The gay from Ipanema

Em ilhas de liberdade é possível sentir o bem-estar que só a civilidade pode proporcionar

por Alê Youssef em

Em ilhas de liberdade como a rua Farme de Amoedo, no Rio, é possível sentir o bem-estar que só a a civilidade do respeito às diferenças pode proporcionar

Estou implantando o Studio RJ, versão carioca do Studio SP, e por isso mesmo tendo o imenso prazer de passar dias inteiros de frente para a praia de Ipanema, conhecendo a rotina e entendendo os hábitos desse bairro tão emblemático. Muito próxima ao meu novo local de trabalho está a famosa rua Farme de Amoedo, conhecida como o mais importante point gay do Rio de Janeiro e talvez de todo o Brasil.

Em uma extensa faixa de areia de Ipanema, ao redor de onde a rua desemboca na praia, é possível ver centenas de lindas bandeiras do arco-íris e sentir um pouco do bem-estar que só a civilidade do respeito às diferenças pode proporcionar. Sensação igual a essa pode-se ter andando pelas charmosas ruelas do Marais em Paris, pelas históricas calçadas do Castro em San Francisco ou pela animadíssima rua Frei Caneca em São Paulo. Às vezes tenho até certa pena daquela parcela tosca de preconceituosos da sociedade que simplesmente não pode sentir essa sensação de orgulho da própria condição humana, que esses pequenos espaços de liberdade, cabeça aberta e resistência podem proporcionar.

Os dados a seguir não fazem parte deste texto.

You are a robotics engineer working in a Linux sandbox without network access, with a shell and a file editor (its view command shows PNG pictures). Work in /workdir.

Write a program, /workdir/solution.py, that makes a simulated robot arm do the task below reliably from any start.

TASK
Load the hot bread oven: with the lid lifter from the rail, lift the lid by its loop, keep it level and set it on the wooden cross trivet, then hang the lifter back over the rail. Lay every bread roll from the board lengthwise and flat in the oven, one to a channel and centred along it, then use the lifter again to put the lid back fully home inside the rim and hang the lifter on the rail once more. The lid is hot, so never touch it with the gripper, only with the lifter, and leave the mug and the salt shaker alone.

Ecos dessa conquista de territorialidade estão espalhados por todo o país. Nas paradas gays, que já fazem parte das agendas de todas as cidades, nas diversas mídias especializadas que refletem sobre a questão, na iniciativa de empresários que focam o trabalho no universo LGBT, na bombação da noite gay e nos diversos eventos culturais que celebram toda essa cena.

Homofobia é crime

Há mais de 15 anos acompanho de perto a discussão política sobre o tema e posso afirmar que todas as conquistas recentes são fruto da explosão comportamental de uma parcela da sociedade civil. Por meio da exposição de hábitos, rotinas e estilos de vidas, ela conseguiu vitórias sustentadas por uma espécie de bom-senso coletivo, que nasce, creio eu, justamente dessa compreensão sobre como é melhor viver em um mundo, ou andar em ruas, onde exista o respeito.

Apesar das atuações importantes de parlamentares dentro do Congresso Nacional – como Marta Suplicy, ainda como deputada e hoje como senadora, e de Jean Willys, deputado que vem se destacando com um mandato firme e participativo – , a bancada conservadora impede avanços e impõe acordos que deformam propostas legislativas e avanços importantes, como a necessária lei que criminaliza a homofobia.

Entretanto, a causa LGBT vai colecionado vitórias junto à sociedade civil e avançando da maneira que pode. A recente decisão que oficializou o casamento gay no Brasil, por exemplo, é fruto de um processo de ocupação de espaço nos corações e mentes dos brasileiros. Os ministros do Supremo Tribunal Federal que julgaram a questão com certeza têm alguma forma de contato com o universo LGBT, seja por convivência com algum familiar ou amigo, seja por adorarem o clima dos cafés do Marais.

Sei que ao lado da Farme os pitboys homofóbicos ocupam outra parte da praia e que ao virar na esquina da avenida Paulista um gay vindo da Frei Caneca pode ter que enfrentar a fúria burra de um skinhead. Há muito caminho a percorrer e muito trabalho político a fazer. Eleger mais representantes gays para os espaços de poder, para que os temas urgentes sejam aprovados sem o patrulhamento dos radicais conservadores de plantão, ainda é o caminho mais óbvio dentro da atual lógica política.

De toda forma, fica a esperança de que no mundo novo que se desenha, onde novas formas de participação definirão os rumos das políticas públicas, a sociedade irá reinventar maneiras de conduzir suas causas e levantar suas bandeiras. Nesse mundo, os direitos dos homossexuais são os mesmos direitos dos ambientalistas, que são os mesmos direitos da mulher, que são os mesmos direitos de liberdade de expressão, que são os mesmos direitos de quem luta por uma sociedade menos opressora e mais evoluída.